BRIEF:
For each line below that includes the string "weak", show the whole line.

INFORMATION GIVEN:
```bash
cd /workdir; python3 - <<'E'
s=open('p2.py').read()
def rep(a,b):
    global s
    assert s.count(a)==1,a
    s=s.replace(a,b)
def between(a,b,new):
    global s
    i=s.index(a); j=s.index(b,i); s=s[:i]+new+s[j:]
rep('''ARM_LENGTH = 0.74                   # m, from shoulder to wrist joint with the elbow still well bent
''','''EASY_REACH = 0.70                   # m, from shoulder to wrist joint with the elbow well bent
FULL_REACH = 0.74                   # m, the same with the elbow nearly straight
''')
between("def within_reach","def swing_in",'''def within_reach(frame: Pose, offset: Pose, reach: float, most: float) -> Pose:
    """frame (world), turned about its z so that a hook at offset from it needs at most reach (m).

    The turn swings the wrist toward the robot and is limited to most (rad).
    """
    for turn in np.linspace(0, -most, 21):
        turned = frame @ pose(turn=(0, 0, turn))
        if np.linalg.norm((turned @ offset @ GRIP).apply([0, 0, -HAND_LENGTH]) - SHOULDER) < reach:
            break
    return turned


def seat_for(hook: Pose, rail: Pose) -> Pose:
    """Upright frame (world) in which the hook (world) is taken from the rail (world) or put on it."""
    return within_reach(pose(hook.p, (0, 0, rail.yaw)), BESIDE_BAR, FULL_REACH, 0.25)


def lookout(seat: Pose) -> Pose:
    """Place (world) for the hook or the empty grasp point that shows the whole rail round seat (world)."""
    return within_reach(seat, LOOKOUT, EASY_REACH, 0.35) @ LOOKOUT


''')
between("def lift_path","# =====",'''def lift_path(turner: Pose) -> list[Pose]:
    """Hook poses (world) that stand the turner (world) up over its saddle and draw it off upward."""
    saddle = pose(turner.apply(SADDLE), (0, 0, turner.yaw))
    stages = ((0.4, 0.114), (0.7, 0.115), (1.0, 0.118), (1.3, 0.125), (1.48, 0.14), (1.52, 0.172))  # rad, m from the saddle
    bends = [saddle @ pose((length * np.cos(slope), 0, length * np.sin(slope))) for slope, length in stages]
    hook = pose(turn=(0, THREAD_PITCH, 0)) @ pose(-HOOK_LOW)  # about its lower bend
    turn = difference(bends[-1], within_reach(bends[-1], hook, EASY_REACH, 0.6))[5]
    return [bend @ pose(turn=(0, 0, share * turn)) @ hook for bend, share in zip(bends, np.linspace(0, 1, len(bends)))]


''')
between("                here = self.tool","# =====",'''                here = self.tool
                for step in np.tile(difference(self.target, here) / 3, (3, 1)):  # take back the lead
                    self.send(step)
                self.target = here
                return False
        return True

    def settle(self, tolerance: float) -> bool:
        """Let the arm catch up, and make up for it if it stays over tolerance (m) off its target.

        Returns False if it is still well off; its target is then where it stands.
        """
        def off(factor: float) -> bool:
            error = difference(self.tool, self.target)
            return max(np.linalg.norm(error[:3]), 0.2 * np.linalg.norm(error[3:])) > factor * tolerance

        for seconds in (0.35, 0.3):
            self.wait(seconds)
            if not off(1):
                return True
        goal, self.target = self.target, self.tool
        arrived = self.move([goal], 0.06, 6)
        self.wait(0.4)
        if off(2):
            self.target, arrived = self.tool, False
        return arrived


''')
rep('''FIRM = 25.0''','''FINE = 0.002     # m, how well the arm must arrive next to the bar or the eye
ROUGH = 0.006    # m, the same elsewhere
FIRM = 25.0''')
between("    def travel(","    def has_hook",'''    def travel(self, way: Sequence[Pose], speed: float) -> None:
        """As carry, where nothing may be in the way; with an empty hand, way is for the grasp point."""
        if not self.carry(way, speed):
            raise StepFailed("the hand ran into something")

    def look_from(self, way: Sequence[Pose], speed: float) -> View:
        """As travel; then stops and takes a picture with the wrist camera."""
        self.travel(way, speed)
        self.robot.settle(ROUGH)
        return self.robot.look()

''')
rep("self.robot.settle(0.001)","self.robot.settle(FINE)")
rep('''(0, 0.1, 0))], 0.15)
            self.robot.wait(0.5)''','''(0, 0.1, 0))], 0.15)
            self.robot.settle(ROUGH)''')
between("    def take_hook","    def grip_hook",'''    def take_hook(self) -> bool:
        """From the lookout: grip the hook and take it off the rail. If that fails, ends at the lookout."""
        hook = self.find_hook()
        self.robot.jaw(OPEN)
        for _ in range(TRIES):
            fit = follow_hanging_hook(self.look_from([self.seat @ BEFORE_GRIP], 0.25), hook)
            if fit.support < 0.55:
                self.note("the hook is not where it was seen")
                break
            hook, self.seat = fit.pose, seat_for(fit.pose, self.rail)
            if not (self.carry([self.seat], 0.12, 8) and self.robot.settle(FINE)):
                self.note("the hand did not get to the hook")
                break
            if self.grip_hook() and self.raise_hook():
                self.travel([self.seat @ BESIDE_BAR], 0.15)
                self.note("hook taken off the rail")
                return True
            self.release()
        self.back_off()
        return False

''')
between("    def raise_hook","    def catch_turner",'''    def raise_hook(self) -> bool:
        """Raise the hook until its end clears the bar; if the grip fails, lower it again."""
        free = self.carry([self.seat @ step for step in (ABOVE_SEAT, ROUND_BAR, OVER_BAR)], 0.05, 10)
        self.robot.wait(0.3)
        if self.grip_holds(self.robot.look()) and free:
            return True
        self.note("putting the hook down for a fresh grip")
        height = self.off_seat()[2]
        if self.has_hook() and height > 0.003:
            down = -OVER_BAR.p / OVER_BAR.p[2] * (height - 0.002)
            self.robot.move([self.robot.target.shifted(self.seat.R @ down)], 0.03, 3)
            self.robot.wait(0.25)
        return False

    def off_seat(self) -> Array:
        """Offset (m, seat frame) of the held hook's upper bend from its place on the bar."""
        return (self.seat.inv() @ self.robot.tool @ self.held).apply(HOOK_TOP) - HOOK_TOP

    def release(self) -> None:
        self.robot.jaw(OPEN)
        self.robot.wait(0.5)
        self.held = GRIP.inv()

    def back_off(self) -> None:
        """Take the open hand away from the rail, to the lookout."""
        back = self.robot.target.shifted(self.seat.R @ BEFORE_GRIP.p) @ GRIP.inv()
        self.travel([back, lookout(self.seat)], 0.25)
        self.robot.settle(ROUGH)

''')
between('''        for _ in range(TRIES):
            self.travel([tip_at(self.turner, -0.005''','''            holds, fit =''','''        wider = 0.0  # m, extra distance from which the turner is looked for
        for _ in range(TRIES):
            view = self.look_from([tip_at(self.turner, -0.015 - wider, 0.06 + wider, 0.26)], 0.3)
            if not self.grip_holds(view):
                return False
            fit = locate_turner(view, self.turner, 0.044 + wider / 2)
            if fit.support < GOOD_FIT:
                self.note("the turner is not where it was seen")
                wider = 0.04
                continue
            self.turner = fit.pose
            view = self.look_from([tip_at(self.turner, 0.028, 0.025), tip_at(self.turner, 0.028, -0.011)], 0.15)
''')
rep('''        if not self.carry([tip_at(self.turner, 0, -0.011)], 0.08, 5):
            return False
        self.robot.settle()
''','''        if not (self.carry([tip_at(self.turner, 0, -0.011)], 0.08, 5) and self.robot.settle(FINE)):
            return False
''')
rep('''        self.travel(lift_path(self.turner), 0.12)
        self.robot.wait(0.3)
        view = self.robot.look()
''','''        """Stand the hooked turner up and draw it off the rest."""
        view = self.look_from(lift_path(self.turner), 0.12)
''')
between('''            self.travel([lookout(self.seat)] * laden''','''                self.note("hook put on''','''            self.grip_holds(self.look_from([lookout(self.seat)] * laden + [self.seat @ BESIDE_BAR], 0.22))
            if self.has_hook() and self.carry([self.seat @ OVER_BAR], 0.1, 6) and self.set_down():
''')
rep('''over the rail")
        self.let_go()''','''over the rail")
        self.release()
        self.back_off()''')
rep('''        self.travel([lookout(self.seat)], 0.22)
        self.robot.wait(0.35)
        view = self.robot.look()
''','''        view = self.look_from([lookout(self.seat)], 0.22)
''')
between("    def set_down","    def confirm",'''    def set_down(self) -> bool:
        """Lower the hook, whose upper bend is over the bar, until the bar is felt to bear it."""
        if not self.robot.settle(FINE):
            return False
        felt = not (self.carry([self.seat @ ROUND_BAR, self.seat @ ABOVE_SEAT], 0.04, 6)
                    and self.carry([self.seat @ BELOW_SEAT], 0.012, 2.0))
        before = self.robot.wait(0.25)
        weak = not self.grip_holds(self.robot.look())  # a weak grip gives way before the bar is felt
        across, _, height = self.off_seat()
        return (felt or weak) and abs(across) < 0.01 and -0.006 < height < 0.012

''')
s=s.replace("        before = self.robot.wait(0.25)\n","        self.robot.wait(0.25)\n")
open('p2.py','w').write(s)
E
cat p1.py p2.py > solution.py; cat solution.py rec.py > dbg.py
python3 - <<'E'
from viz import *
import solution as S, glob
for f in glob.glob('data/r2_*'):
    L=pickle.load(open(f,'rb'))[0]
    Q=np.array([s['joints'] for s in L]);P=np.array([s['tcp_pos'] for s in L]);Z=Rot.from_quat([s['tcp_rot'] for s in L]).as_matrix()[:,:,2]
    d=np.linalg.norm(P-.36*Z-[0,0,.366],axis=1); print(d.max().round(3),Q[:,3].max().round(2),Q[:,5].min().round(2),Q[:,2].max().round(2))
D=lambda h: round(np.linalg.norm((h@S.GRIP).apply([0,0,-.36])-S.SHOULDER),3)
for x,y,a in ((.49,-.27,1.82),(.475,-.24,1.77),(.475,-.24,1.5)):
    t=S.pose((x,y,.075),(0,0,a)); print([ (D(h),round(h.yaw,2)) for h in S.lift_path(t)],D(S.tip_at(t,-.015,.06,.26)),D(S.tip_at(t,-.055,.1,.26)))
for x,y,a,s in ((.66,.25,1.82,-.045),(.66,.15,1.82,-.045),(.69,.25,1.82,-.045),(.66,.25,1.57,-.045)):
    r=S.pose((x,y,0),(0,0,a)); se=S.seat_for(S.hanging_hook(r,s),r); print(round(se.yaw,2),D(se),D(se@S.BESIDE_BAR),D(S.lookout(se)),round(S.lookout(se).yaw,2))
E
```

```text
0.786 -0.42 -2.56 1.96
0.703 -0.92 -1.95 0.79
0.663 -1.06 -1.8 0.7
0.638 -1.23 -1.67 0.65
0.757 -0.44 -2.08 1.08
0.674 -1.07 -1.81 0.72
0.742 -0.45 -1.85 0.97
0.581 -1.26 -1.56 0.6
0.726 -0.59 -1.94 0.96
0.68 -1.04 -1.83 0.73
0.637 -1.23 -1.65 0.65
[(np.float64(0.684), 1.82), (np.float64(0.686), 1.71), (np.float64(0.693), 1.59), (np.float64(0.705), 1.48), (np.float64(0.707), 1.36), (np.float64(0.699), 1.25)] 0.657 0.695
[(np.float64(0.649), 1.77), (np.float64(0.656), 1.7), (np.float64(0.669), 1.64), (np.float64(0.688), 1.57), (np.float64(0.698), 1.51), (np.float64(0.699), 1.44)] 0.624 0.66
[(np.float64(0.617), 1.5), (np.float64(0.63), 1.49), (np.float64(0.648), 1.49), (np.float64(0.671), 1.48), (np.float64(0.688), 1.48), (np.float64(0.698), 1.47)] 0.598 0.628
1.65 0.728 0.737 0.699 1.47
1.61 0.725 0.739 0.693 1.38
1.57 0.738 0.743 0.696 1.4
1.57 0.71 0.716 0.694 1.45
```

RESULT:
        weak = not self.grip_holds(self.robot.look())  # a weak grip gives way before the bar is felt
        return (felt or weak) and abs(across) < 0.01 and -0.006 < height < 0.012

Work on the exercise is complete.